Thailand for tourists



Thirty straight days of work. Four days (or maybe even five) of break. 

As the van to take me to my holiday destination runs only once a day in the morning, I end up spending a night (and an afternoon, there wasn’t much work after lunch) at a place that is on top of my “never go there”-list: Pattaya.


This city is famous for masses of tourists, prostitution, drugs, western men finding themselves Thai women, and for having everything a tourist’s heart desires.
Every other shop window offers massages (200 baht per hour, everywhere), the ones in between sell beer, smoothies, and souvenirs in the shape of very cheap beach wear.
And the people run around in these speedos and short beach dresses, not only on the beach, but in the city as well.

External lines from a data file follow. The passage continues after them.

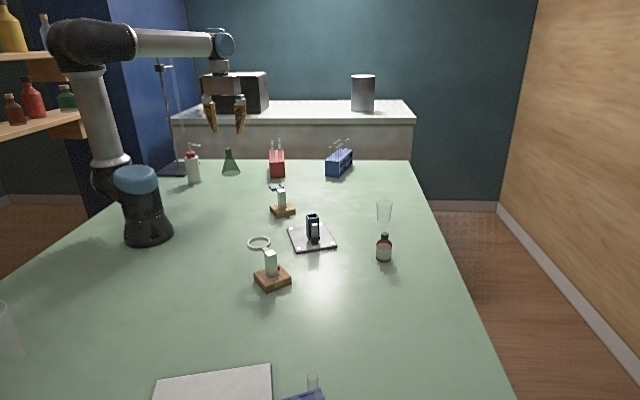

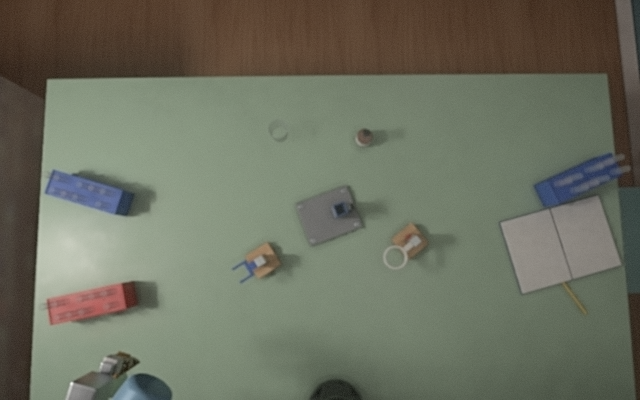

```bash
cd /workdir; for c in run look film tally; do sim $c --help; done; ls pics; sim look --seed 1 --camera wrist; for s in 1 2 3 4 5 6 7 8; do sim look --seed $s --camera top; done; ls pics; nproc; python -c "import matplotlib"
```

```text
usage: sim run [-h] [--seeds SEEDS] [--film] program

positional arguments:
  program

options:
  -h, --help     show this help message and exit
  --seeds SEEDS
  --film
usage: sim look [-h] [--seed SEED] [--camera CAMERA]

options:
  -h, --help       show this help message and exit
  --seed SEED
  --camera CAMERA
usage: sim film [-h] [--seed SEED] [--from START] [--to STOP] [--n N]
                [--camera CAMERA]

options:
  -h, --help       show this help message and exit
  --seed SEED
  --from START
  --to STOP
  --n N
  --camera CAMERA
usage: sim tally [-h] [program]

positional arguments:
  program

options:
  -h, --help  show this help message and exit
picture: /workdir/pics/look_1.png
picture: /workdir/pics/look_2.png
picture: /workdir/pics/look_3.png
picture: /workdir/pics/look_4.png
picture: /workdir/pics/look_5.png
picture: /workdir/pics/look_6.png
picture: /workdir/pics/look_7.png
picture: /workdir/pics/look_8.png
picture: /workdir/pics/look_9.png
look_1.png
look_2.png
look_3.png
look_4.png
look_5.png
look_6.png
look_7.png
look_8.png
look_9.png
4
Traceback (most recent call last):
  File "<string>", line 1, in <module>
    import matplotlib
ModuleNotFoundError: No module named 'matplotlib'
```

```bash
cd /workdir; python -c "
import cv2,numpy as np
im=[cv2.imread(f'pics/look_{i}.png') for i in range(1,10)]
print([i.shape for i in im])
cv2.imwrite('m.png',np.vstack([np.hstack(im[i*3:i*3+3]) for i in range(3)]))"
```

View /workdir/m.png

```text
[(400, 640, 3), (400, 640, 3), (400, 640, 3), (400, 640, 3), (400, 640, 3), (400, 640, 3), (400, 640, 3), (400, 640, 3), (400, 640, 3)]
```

I see more white beer bellies than clack hair today. The locals that I do notice are either selling something, driving taxis or waiting for someone who wants a massage.
Pattaya is like a mixture of places like Lloret the Mar or Bibione in Italy and the Khao San Road in Bangkok or Thamel in Kathmandu, Nepal. When you’re lying on the narrow beach underneath neat rows of palm trees, slurping your Chang beer, you don’t even have to get up if you want something else – beach vendors come by with ice cream, souvenirs, sunglasses, massages and even their tattoo studio.

what she sees

what I see

Do I like it? No. Am I still glad I got to see it? Yes. This is the Thailand of tourists, not the backpackers. There is a difference. Backpackers, German high school graduates, French college dropouts – they go to Chiang Mai, Pai, and Koh Phangan. Tourists, who aren’t taking months to find culture, Hippie-clothes and themselves, but two weeks to relax on a pretty beach and have some fun, they go to Koh Samui, Koh Chang, and to Pattaya. And here, you get everything you need as a tourist. And it’s cheap! Although, I have to say, much more expensive than in the places with less or no tourists…
predominant foreign language is (next to English) Russian

So I do what I always do: I take a walk on the beach, picking up the trash that has been left here or brought in by the waves, and, through my favorite app, find a great vegan restaurant: “Yes vegan”.
On the way there, I pass small food stalls on the side of the road, they sell food, drinks, coconuts, bananas, mangoes… In front of them: street dogs and piles of trash.
Behind them: a few wooden planks, ribbed roofs, canvas covers. Aka: the owners’ houses.
Across the road: massive architectural mistakes, aka resorts.


And I wonder: two, three years ago – would I have seen Pattaya as I do now? Or wouldn’t I have been getting a tan on that beach, too, waiting to buy souvenirs, drinking a smoothie from a plastic cup?



By the way, no, HappCow is not sponsoring me or anything ;-) I just love to look up restaurants there. Give it a try!